When President Bola Ahmed Tinubu declared a national state of emergency, the Minister of Defence, Badaru Abubakar, oh so conveniently resigned. He says it is for health reasons. An average Nigerian will say, how naw.

Security is on fire. Kidnapping, banditry, killings everywhere. The man in charge of defence goes and writes a letter. To many people that is scandal. To others it looks like a clean way to escape pressure. 


Let us not pretend. Journalists and news organisations had been saying the same thing for weeks. Badaru’s BBC interview where he talked about the limits of attacking terrorists in dense forests did not help. People said he sounded defeated. If your minister speaks defeat, what do you expect troops and citizens to feel? The resignation was not a surprise. Many thought he should have been shown the door earlier. 

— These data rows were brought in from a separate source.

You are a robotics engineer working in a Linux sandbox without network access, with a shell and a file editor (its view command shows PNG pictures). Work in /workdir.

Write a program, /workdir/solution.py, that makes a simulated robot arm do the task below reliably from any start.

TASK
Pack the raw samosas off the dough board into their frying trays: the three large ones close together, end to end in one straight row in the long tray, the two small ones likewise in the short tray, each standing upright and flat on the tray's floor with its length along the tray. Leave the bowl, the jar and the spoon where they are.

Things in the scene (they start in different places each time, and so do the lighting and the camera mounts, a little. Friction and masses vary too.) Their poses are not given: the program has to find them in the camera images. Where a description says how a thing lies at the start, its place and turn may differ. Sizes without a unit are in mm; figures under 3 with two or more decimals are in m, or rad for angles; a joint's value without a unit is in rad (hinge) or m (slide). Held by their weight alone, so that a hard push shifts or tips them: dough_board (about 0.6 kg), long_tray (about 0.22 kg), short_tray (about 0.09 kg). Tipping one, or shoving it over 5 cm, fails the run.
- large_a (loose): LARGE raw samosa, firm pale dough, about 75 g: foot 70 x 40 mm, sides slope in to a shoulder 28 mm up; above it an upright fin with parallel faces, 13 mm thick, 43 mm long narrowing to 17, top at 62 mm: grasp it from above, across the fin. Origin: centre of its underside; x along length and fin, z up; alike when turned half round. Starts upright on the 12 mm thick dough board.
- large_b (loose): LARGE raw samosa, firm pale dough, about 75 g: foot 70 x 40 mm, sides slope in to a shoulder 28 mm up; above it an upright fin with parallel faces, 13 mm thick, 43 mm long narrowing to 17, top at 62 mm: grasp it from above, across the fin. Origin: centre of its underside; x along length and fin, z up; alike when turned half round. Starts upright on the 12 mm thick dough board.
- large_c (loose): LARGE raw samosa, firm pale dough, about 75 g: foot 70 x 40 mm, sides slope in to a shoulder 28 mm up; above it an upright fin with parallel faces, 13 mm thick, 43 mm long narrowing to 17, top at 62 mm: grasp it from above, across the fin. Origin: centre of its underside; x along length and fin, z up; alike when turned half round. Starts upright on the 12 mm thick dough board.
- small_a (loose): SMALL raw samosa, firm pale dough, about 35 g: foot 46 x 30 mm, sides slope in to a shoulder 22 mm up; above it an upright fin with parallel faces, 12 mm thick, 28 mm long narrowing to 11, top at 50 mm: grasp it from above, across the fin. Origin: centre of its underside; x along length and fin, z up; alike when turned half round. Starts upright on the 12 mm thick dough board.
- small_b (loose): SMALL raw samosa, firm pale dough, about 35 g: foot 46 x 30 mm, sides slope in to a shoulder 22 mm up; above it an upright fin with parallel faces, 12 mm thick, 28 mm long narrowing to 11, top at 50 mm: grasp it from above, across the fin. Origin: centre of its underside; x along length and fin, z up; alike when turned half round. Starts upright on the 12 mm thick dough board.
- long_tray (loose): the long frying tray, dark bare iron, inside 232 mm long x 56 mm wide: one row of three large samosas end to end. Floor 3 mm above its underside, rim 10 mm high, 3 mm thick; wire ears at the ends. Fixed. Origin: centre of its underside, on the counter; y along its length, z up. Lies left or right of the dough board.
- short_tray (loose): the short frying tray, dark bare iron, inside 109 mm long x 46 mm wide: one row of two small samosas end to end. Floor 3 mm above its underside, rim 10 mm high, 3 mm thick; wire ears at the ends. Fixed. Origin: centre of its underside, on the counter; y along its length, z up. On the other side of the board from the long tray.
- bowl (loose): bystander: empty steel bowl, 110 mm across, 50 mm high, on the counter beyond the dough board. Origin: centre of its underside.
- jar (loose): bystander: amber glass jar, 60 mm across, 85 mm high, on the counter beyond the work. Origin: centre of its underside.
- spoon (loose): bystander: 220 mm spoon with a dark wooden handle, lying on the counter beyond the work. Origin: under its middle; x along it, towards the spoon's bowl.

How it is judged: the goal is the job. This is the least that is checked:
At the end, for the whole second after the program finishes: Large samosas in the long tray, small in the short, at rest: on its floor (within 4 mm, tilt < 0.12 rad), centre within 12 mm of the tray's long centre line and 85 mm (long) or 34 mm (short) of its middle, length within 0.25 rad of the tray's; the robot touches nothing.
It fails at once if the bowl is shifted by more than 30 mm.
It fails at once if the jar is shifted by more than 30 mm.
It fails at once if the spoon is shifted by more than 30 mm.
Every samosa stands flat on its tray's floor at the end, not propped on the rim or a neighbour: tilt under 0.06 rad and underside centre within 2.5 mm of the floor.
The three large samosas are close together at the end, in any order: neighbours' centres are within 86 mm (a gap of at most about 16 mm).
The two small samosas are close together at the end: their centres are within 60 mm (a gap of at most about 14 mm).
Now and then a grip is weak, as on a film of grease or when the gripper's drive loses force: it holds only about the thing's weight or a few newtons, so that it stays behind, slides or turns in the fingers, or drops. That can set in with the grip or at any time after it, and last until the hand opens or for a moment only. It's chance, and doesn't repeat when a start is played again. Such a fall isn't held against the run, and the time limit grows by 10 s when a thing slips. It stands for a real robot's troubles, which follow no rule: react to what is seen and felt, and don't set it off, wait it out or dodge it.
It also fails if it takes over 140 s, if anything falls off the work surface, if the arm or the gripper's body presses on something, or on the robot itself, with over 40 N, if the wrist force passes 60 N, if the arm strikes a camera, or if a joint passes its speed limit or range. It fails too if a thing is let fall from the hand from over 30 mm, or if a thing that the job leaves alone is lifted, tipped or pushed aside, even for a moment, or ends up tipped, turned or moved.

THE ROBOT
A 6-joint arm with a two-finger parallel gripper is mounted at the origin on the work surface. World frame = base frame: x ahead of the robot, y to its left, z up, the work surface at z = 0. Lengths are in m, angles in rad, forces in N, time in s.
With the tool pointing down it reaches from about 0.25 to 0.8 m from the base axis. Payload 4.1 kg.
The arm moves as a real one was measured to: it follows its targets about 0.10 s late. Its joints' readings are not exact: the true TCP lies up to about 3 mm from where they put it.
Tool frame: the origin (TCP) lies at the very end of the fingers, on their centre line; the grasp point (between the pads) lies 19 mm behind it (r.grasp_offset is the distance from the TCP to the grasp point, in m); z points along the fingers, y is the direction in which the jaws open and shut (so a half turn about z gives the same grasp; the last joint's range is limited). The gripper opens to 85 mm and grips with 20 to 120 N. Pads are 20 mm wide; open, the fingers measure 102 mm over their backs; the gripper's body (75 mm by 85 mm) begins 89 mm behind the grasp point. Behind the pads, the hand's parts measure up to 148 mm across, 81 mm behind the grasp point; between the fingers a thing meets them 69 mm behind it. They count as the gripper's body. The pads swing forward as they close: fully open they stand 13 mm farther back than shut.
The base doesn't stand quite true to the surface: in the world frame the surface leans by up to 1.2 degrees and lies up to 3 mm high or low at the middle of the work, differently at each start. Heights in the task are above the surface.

While the country worries, the presidency is moving fast. General Christopher Musa, the former Chief of Defence Staff who was recently relieved in a reshuffle, has been nominated as the new Minister of Defence. Some will celebrate. Others will worry we are simply recycling the same military options without fixing why those options failed in the first place. Expertise is welcome. But expertise without transparency, logistics and honest budgets will not stop kidnappers or reopen schools. 


And yes, the police were pulled off VIP duty. The IGP recalled 11,566 officers to frontline work. That is the right kind of shock to the system. It is also only the start. Pulling men off convoys does not magically give them good radios, helicopters, or credible intelligence. Nigerians know the maths. You need people who can act, equipment that works, and leaders who tell the truth. 



Do not forget the children. St Mary’s school in Papiri was hit and more than 300 pupils and staff were taken. About 50 of those pupils escaped. The rest are still missing. That is the kind of thing that makes mothers frantic and markets empty at dusk. That is what real failure looks like. 


So what should happen next If this resignation is not the end but the start then do these few things. Publish the rescue plan with names and timelines. Tell citizens who is in charge and what success looks like. Lease satellite imagery and drones now while building national capacity. Train new recruits properly before you send them into forests. Stop pretending secret deals explain sudden releases. Let civil society and local leaders be part of security work. If you pick Musa, let him report weekly and show results. No more theatre. No more excuses.


This country is tired. We want our children back and our streets safe. A resignation letter is not a plan. Nigerians can smell theatre. Give us work, not words.